Thanks for clarifying, I’m really lost in the details.
Do you suggest we use 1st-order elements to prevent this? My goal is to just read the reaction force. For this reason, it would be correct to choose C3D8 element.
No, don’t use linear elements to avoid it since it’s not really a problem.
The sum of the reaction forces is still good. That’s what you normally use. A force at a point on the distributed support doesn’t make sense physically so you can’t use individual node values directly.
If it’s supported at several discrete points, you could put constraints on those nodes instead of the whole surface, then you’d get reaction forces at those points.
It has been my experience that hex elements produce smoother results (with fewer elements required) then tet elements.
I’ve been wondering how much of that is down to the behavior of the types of elements themselves versus the fact that hex meshes (as generated by cgx) tend to be nice and regular.
@rsmith For linear elements, it’s the elements themselves that are worse. For quadratic, it looks like you can get the same result with the same general mesh structure but tet has more elements and more nodes. Here’s a comparison between structured hex and tet meshes. 4 cantilevers all having the same tip load.
Maybe this example is biased because the cuboid geometry naturally fits hex elements. If you had a shape that was the same as a string of tet elements joined face-to-face, maybe then you would need a more complex hex mesh to match it??
in addition, the advantages of hexahedral it has several element selections to fit the problem i.e linear C3D8, C3D8R, C3D8I and quadratic C3D20, C3D20R. In contrast, there’s only two in tetrahedral element type (linear, quadratic) and only one is recommended.
Tetrahedral element is popular due to automatic mesher available and refinement is easy to set. Maybe in the future, automatic Hex-Dominant gain the same popularity also.
I believe most of it comes from the element formulation itself. For example, taking a degenerated quad with three sides (tria by definition) will perform much better than the triangular element. The same is true for 2nd order tets compared to 1st order hexas - as long as the hexas have sufficient elements to capture the bending behavior.
This is why I tend to build parametric geometry in cgx so it wil mesh with hex elements properly. Even though this is initially more time consuming then just loading a STEP file into gmsh and filling it with tets.

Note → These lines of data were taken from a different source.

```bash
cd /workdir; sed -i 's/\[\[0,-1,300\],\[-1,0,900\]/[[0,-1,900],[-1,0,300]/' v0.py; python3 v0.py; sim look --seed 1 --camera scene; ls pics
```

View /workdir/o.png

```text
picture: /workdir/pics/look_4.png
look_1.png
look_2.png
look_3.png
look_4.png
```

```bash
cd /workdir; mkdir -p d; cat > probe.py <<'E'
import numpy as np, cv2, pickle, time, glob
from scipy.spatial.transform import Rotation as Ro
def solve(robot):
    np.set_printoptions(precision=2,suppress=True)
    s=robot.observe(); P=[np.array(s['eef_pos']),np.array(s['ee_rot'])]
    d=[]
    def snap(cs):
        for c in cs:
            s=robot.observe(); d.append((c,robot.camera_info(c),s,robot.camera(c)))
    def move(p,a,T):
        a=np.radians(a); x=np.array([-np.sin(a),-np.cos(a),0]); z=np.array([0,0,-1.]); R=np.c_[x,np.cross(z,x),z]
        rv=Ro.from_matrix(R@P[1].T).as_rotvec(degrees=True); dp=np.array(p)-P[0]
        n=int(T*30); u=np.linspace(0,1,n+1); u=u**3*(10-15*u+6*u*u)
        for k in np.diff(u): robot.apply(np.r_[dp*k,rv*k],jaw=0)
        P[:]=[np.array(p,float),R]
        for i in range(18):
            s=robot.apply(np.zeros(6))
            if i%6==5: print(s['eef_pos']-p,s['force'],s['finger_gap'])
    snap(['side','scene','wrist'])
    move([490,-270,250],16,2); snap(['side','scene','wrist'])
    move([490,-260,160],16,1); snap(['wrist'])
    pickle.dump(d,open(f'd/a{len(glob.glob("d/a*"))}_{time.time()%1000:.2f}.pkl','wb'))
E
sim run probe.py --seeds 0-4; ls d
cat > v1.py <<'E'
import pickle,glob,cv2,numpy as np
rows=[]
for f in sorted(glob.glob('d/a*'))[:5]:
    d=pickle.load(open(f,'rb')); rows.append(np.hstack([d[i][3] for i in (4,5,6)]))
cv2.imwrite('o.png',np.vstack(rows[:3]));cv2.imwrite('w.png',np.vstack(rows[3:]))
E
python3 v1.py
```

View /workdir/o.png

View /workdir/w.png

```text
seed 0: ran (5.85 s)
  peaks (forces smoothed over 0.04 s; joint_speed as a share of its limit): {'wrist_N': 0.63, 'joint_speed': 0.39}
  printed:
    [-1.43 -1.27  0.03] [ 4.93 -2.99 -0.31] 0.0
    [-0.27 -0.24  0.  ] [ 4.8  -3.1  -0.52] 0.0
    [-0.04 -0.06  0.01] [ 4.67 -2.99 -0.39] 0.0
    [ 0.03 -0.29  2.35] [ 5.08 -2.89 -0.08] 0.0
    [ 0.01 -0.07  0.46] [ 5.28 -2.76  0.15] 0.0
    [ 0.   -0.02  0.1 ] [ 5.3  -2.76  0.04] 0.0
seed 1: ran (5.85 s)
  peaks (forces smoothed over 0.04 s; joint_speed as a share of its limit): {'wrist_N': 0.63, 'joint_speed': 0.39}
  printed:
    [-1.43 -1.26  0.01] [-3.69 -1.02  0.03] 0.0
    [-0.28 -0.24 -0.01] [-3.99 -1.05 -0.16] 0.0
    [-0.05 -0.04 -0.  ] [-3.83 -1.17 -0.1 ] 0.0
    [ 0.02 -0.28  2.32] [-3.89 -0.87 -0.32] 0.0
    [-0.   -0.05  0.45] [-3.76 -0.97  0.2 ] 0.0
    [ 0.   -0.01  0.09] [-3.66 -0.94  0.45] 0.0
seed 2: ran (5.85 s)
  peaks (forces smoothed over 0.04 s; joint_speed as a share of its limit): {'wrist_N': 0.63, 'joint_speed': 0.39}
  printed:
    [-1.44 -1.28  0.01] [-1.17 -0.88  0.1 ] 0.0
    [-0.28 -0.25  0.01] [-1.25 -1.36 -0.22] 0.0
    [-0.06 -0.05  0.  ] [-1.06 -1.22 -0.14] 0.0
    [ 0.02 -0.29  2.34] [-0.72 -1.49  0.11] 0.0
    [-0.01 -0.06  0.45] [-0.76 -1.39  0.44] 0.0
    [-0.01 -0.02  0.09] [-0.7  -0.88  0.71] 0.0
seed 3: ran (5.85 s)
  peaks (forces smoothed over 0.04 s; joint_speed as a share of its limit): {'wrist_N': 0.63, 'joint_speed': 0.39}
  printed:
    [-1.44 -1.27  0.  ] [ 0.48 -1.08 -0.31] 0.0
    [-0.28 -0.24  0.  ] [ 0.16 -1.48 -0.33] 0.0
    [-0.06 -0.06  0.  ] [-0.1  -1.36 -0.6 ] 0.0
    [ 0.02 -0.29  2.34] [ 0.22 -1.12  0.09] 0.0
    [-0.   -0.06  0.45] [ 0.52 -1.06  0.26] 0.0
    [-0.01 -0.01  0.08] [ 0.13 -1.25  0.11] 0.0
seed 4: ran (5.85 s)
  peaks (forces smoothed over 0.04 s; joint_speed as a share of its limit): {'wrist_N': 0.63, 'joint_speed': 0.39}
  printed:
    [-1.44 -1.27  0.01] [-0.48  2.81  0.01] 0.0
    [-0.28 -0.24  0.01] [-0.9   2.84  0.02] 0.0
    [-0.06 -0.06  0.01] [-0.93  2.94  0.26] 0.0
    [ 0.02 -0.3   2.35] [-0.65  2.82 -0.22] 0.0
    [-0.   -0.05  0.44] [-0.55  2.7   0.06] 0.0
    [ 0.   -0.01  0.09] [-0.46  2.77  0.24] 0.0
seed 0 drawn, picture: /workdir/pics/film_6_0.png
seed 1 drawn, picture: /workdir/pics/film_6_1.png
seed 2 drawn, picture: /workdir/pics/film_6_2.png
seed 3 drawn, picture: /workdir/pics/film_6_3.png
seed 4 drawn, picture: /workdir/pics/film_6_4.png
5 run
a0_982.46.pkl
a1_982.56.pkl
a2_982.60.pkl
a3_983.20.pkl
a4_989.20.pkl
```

Most of my FEA work is iteratively optimizing parts. And then the workflow of changing parameters in the fbd file and re-running the analysis (completely automated with make) is both convenient and robust.

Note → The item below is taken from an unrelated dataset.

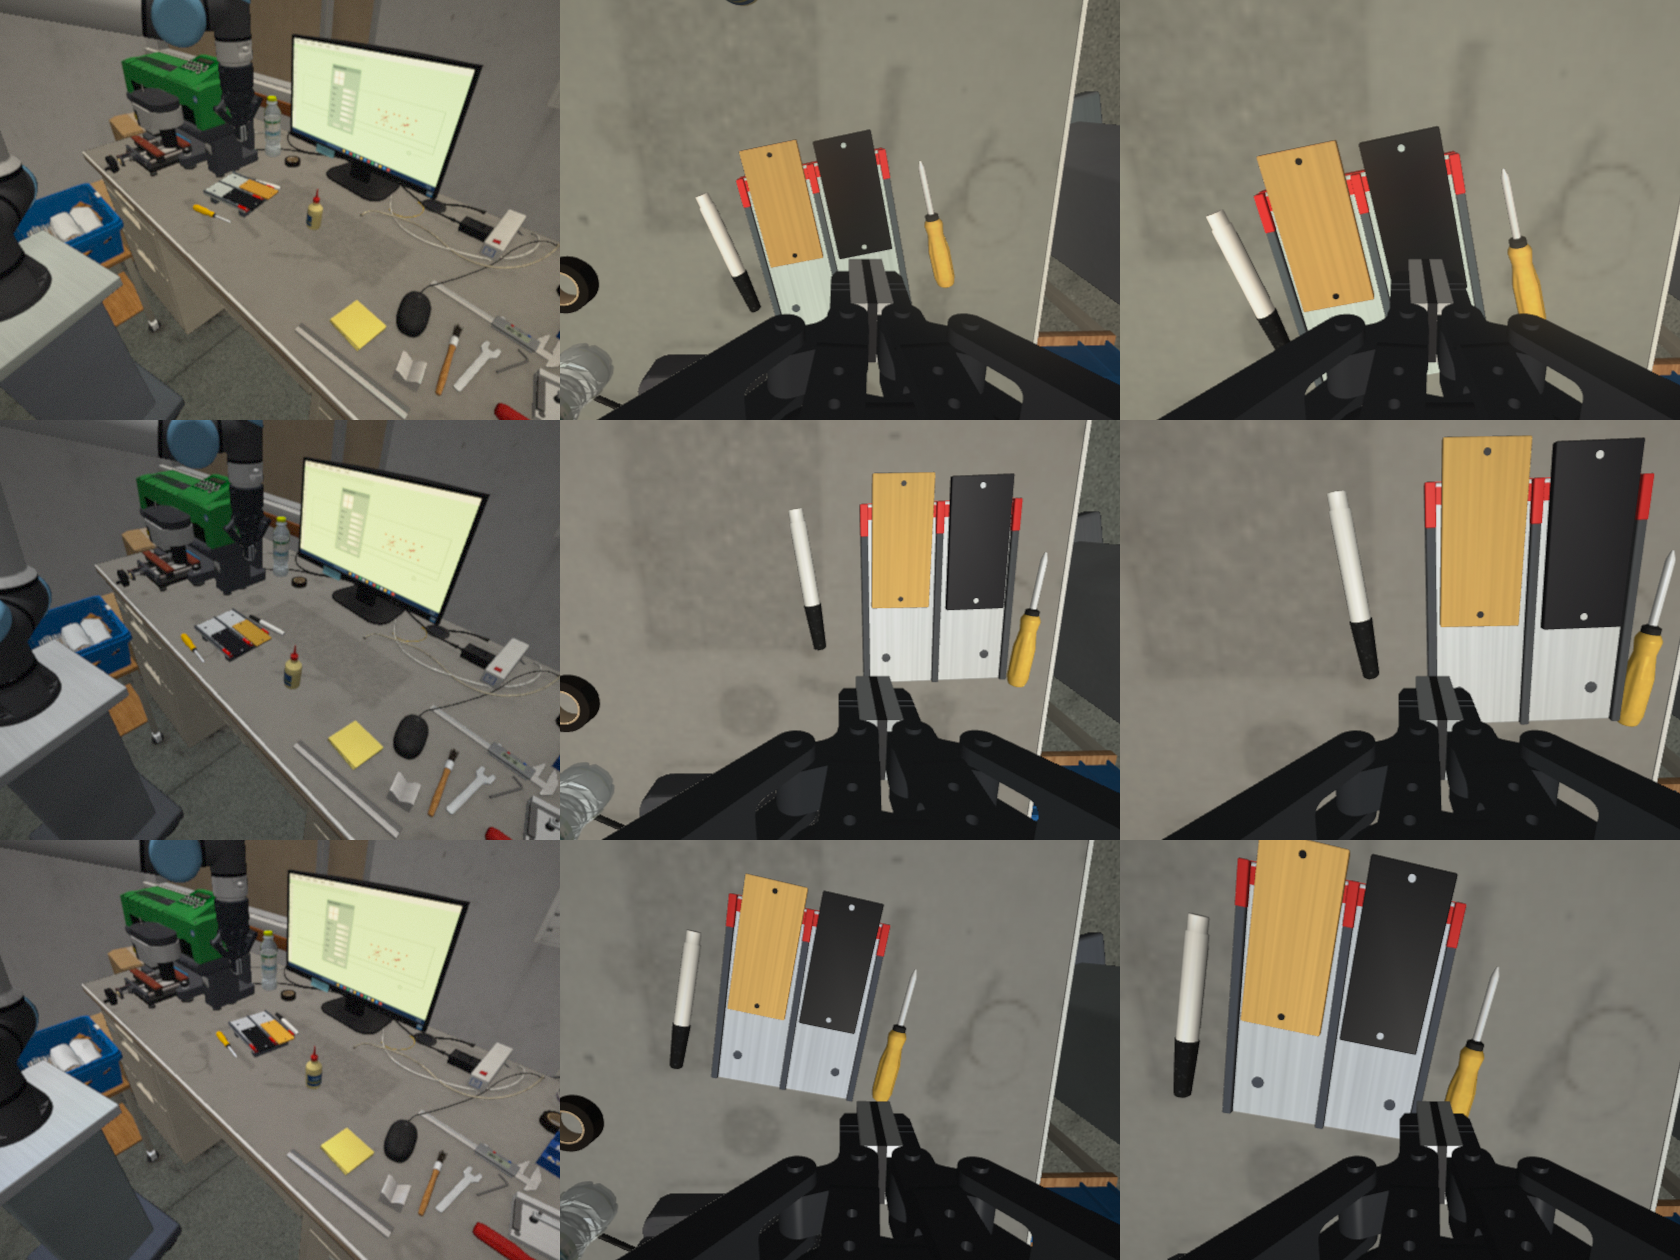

When iterating the manual workflow CAD → mesh → apply BC’s → solve becomes highly repetitive and error-prone. And that annoys me.
The total resultant force is correct, and from what I understand, reading node by node force may not be accurate. Would it be wrong to approach it like this: grouping the fixed nodes sequentially and calculating the resultant force for each group? For example, if we assume there are a total of 60 fixed nodes, would calculating the resultant forces of 6 nodes at a time in a sequential manner using their reaction forces (Fx, Fy, Fz) lead to non-physical results? Do you have any insights on this?

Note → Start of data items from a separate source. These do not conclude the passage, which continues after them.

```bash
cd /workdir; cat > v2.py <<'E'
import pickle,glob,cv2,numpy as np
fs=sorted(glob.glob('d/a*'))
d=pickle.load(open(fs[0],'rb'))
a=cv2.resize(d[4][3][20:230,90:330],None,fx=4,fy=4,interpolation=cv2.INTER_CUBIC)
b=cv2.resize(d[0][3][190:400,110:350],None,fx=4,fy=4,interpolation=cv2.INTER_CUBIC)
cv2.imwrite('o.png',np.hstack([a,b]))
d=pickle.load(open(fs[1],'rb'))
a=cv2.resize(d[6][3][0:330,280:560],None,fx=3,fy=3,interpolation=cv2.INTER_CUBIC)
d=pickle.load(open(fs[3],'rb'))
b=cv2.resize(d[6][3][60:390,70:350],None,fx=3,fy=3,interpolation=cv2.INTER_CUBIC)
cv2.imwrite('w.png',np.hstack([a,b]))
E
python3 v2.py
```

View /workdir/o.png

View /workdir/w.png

@vicmw Good points. Although I’m not sure why one would want to use linear elements in structural analysis.
What I tend to do is de-feature a model so I can generate good hex meshes in cgx. The auto meshers I’ve seen generally work poorly (if at all) with hex elements.
And while creating a decent hex mesh will take more time initially with complicated shapes, in my experience it pays for itself in speed of iterations because you need far fewer elements and nodes to get decent results.
@jbr I believe you are right, but I’ve found it hard to prove.
Because of the way they are generated, tet meshes tend to be less regular than hex meshes. So it is kind of hard to tell if the element formulation or the irregularity of the mesh is at fault.
Some time ago a compared the classic “plate with hole” using both hex and tet elements. In the image of the tet mesh at the bottom, the stresses do seem to follow the shape of the elements much more.